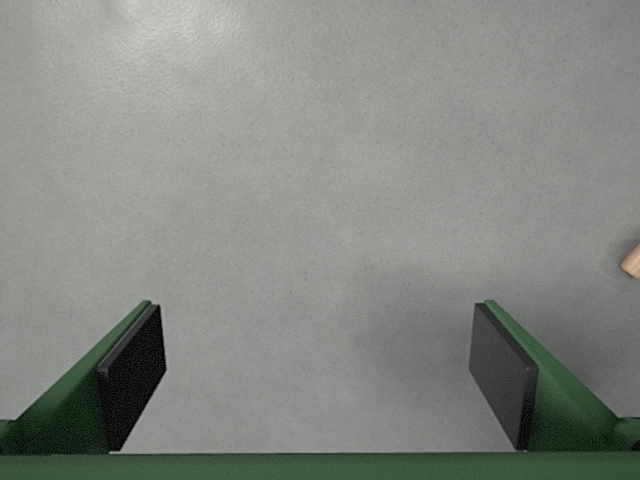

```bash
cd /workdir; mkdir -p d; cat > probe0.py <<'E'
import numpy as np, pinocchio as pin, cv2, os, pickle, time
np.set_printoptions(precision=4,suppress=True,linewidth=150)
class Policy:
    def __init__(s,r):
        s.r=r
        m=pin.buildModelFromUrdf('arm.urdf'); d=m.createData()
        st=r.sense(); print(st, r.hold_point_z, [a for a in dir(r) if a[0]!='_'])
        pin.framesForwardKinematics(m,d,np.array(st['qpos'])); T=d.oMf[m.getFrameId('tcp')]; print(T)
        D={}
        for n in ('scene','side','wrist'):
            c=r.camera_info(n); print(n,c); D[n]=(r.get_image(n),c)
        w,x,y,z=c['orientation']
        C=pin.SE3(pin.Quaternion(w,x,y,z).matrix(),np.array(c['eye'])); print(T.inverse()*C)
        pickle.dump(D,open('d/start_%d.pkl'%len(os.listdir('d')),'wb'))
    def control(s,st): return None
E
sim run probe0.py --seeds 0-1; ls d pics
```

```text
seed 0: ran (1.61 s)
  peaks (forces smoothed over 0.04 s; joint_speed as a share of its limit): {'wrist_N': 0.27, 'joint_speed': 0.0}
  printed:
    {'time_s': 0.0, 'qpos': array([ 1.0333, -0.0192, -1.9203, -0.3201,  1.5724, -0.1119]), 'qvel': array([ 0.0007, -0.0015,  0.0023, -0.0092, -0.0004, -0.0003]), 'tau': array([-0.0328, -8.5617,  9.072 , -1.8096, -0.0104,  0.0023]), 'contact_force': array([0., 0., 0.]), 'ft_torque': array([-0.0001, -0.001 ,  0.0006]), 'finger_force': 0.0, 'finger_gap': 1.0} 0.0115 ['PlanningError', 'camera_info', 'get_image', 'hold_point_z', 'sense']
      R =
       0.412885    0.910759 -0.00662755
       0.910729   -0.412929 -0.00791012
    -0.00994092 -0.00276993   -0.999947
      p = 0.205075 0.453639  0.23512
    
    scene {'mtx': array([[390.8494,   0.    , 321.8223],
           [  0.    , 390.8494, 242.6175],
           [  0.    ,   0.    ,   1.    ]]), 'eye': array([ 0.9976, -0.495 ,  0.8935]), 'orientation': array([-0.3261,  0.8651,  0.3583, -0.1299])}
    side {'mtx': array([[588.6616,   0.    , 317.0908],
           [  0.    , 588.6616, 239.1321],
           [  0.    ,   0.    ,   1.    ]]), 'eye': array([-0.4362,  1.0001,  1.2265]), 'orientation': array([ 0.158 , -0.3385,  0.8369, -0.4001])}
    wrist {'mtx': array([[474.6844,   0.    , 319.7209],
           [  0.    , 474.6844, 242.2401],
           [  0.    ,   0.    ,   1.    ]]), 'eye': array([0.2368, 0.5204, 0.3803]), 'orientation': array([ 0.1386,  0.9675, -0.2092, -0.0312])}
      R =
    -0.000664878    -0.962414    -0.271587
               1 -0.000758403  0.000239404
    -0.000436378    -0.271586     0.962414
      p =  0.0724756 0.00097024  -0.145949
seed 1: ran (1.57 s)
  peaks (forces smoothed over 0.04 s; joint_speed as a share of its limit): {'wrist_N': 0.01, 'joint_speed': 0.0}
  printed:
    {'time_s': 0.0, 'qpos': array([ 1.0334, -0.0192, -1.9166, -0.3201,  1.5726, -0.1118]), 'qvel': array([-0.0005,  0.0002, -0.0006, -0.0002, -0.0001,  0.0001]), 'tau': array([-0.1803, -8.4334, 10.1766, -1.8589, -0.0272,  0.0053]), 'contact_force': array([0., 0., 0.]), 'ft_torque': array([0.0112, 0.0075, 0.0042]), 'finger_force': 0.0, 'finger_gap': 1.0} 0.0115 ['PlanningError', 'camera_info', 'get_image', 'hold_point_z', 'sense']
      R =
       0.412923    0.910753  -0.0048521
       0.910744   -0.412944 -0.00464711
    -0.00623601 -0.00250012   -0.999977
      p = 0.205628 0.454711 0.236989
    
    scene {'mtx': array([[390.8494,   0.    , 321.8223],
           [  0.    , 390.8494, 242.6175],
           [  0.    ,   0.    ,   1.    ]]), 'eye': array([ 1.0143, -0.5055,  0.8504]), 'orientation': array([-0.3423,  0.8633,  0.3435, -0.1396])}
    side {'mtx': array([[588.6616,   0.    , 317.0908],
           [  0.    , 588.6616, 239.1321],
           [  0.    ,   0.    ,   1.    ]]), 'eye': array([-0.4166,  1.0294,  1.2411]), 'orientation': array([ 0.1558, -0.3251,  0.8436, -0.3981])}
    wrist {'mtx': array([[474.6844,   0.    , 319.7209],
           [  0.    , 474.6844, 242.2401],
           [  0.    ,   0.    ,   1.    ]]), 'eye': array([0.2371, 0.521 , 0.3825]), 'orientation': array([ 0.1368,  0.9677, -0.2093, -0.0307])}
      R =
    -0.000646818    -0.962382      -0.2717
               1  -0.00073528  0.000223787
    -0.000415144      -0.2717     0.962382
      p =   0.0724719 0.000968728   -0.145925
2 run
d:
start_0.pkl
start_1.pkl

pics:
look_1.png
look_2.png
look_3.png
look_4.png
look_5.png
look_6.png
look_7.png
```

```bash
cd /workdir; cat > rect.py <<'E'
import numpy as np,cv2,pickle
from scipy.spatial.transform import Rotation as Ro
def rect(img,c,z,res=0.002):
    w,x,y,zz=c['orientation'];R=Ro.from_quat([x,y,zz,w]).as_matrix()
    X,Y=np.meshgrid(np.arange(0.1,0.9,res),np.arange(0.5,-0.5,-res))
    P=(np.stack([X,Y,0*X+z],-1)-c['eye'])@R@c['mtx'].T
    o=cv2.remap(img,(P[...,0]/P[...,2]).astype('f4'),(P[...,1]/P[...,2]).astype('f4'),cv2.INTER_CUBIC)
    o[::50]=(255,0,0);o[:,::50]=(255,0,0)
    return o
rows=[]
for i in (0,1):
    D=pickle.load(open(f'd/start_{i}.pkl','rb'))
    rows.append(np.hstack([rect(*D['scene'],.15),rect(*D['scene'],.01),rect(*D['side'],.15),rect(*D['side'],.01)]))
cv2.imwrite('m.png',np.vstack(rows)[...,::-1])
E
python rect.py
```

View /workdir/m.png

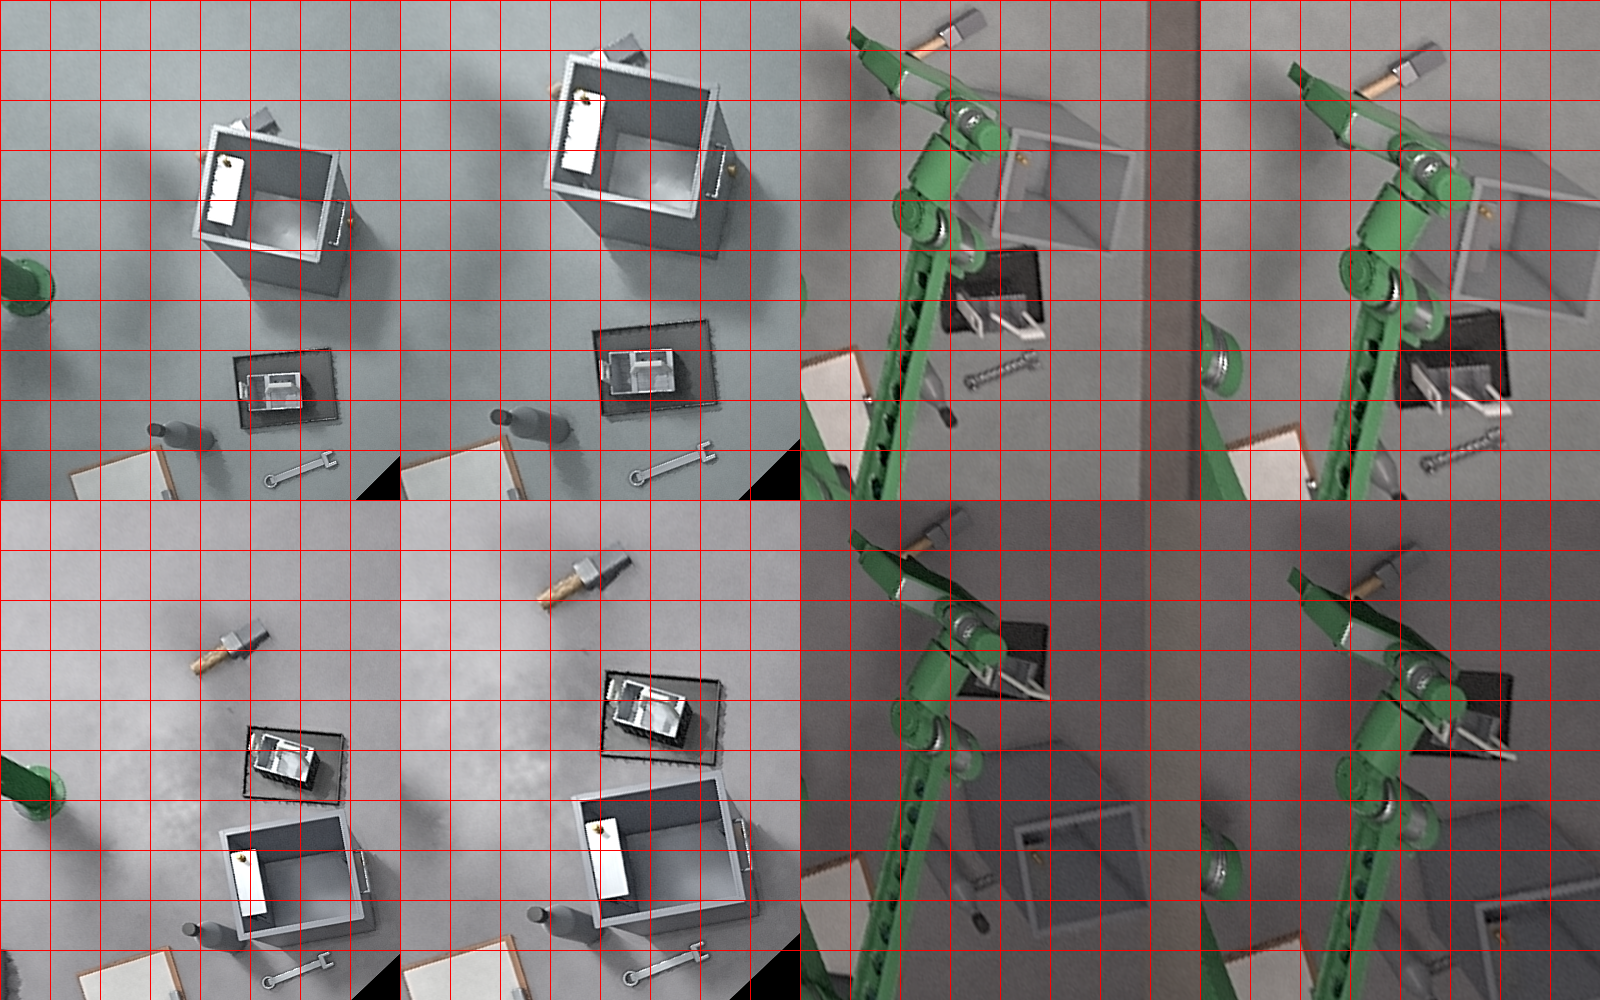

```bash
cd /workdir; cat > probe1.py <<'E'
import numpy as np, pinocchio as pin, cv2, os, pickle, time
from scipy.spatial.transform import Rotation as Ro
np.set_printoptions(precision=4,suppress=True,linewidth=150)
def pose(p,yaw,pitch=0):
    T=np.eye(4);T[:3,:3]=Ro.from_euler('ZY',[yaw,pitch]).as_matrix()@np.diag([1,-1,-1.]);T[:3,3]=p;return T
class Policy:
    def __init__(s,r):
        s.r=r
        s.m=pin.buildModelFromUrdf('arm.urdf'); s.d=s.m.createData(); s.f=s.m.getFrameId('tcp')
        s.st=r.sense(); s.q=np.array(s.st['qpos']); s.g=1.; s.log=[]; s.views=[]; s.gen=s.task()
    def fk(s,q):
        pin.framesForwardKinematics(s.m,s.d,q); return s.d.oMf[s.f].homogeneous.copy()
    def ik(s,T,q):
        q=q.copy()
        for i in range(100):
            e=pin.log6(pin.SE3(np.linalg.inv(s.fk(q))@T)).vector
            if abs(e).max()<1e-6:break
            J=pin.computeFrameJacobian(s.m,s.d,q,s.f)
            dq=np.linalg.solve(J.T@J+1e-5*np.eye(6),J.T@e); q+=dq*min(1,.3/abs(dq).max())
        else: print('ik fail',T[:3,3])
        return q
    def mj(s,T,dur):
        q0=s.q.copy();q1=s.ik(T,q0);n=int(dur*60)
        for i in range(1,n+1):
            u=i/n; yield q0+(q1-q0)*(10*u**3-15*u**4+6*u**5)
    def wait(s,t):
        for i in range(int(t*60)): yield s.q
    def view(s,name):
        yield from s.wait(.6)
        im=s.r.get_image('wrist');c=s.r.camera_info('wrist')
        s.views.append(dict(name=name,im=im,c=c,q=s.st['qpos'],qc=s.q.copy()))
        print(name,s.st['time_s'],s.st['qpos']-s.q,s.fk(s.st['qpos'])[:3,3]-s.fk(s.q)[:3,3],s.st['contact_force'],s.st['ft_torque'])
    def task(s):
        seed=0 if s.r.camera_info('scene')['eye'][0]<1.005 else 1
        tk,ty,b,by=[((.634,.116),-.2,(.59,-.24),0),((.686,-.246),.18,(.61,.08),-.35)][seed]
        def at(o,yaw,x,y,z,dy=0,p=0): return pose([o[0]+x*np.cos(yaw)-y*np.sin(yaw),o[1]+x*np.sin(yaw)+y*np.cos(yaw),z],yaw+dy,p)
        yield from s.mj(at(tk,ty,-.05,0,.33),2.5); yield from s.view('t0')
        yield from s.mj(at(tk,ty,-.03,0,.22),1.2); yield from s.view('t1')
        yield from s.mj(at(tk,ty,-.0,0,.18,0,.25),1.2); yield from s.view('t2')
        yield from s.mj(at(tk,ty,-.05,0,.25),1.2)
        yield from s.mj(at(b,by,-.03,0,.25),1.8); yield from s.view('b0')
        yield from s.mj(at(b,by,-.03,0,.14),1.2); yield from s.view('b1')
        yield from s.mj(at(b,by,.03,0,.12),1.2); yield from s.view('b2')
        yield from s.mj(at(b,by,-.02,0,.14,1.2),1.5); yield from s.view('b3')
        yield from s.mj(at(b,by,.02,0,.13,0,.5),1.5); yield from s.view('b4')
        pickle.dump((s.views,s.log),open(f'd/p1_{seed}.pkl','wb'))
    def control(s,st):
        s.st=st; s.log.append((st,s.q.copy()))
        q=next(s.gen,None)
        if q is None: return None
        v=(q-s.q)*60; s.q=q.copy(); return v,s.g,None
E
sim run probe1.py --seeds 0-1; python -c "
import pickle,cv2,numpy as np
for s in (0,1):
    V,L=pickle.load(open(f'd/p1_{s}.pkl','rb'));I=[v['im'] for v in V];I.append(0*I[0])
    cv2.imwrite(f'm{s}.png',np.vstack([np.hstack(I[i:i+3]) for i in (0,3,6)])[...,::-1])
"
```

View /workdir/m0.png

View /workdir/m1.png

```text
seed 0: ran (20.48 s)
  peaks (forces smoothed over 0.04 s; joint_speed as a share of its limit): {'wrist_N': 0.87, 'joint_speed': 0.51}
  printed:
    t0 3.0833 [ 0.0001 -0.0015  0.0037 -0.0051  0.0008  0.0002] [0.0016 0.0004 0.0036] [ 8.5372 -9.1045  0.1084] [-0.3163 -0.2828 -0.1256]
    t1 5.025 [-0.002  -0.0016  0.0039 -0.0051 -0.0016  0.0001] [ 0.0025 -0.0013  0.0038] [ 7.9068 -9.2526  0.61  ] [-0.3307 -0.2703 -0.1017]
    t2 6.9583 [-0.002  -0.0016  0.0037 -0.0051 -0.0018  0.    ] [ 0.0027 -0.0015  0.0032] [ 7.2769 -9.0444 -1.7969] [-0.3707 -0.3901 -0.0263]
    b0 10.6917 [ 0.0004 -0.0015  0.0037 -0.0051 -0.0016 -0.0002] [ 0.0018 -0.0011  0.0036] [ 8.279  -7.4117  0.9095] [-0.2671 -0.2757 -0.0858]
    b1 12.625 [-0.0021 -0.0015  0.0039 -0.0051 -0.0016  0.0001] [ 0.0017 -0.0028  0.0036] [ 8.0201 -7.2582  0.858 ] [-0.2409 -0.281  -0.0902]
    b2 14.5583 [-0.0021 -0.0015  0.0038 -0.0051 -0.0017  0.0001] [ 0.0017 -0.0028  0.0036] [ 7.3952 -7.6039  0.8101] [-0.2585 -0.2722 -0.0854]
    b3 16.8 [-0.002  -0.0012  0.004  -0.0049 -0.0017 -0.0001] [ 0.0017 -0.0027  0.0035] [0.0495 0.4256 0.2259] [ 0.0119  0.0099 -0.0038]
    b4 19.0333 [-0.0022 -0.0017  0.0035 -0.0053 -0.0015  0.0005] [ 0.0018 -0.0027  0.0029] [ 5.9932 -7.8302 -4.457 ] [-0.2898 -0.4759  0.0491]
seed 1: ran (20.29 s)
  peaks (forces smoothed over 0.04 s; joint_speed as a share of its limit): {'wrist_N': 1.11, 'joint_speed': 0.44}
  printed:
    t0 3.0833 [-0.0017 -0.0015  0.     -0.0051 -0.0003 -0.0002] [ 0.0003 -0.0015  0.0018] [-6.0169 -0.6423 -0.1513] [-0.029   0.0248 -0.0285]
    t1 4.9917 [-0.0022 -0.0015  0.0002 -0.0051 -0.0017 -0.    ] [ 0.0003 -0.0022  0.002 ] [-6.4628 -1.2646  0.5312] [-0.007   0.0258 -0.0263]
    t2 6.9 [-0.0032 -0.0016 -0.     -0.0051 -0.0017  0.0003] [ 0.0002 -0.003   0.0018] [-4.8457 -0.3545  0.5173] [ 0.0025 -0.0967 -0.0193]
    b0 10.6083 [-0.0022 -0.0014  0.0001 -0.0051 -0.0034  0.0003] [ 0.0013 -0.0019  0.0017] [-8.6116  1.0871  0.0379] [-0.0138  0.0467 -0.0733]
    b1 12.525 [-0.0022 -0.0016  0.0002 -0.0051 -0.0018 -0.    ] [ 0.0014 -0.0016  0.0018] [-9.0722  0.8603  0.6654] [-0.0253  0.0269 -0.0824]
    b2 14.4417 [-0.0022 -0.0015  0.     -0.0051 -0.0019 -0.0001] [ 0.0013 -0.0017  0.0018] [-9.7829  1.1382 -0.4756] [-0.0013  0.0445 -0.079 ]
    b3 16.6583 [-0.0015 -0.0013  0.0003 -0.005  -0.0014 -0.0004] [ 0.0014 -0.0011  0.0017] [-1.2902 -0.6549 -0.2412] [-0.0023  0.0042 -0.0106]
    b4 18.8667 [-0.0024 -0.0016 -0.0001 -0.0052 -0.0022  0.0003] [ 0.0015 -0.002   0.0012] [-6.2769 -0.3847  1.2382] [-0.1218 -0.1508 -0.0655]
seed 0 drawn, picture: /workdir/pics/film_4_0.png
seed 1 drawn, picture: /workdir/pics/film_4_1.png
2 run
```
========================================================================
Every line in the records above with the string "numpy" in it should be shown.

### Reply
import numpy as np, pinocchio as pin, cv2, os, pickle, time
import numpy as np,cv2,pickle
import numpy as np, pinocchio as pin, cv2, os, pickle, time
import pickle,cv2,numpy as np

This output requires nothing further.